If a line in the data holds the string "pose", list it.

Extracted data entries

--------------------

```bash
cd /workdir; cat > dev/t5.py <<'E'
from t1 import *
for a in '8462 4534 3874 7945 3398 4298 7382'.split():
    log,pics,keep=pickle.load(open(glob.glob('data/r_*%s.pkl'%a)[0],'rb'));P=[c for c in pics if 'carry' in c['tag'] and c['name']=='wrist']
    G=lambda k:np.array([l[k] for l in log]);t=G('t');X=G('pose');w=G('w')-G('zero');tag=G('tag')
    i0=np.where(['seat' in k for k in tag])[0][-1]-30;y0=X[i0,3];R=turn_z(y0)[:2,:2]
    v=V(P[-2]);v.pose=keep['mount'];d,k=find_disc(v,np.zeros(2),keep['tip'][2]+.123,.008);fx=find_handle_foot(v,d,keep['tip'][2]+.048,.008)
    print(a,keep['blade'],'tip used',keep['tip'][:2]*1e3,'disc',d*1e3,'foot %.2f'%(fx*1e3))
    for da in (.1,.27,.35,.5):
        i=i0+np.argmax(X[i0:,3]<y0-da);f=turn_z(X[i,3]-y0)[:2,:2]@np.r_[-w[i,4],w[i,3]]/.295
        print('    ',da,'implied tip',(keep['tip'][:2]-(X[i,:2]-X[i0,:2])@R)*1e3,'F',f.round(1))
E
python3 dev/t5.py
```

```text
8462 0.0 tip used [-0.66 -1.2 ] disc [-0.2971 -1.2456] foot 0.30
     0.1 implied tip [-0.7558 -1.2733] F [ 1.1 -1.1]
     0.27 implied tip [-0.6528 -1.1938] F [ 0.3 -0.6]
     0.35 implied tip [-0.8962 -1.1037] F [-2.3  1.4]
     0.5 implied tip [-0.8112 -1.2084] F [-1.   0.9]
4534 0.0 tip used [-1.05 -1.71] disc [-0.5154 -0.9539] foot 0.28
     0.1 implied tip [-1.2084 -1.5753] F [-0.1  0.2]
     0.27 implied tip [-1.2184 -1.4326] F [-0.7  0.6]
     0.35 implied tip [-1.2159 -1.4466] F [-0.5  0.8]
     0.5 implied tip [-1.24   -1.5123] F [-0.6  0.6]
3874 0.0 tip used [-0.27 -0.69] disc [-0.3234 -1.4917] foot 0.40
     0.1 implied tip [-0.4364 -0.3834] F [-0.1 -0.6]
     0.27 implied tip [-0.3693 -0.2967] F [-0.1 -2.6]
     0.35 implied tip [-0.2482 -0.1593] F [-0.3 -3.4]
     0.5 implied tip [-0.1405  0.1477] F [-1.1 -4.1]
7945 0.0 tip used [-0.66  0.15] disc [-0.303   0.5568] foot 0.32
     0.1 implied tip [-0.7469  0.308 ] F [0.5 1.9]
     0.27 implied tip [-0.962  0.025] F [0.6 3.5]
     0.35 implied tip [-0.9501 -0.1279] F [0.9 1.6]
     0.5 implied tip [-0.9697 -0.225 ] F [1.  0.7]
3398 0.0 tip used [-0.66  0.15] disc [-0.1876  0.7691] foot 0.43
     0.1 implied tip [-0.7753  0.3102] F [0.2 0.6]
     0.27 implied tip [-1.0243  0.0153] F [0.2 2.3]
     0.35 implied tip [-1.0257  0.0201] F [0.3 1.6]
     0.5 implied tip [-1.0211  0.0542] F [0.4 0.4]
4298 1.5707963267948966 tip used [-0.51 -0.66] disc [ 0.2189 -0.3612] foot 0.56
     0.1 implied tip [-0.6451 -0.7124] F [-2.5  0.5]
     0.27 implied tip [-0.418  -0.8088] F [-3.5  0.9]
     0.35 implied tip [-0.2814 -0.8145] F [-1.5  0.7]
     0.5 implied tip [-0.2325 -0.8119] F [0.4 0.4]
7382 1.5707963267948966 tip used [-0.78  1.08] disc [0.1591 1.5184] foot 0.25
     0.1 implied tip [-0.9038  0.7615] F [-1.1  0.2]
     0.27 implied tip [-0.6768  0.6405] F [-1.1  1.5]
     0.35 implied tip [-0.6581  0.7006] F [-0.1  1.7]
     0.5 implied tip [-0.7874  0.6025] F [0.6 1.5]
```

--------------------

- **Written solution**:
    G=lambda k:np.array([l[k] for l in log]);t=G('t');X=G('pose');w=G('w')-G('zero');tag=G('tag')
    v=V(P[-2]);v.pose=keep['mount'];d,k=find_disc(v,np.zeros(2),keep['tip'][2]+.123,.008);fx=find_handle_foot(v,d,keep['tip'][2]+.048,.008)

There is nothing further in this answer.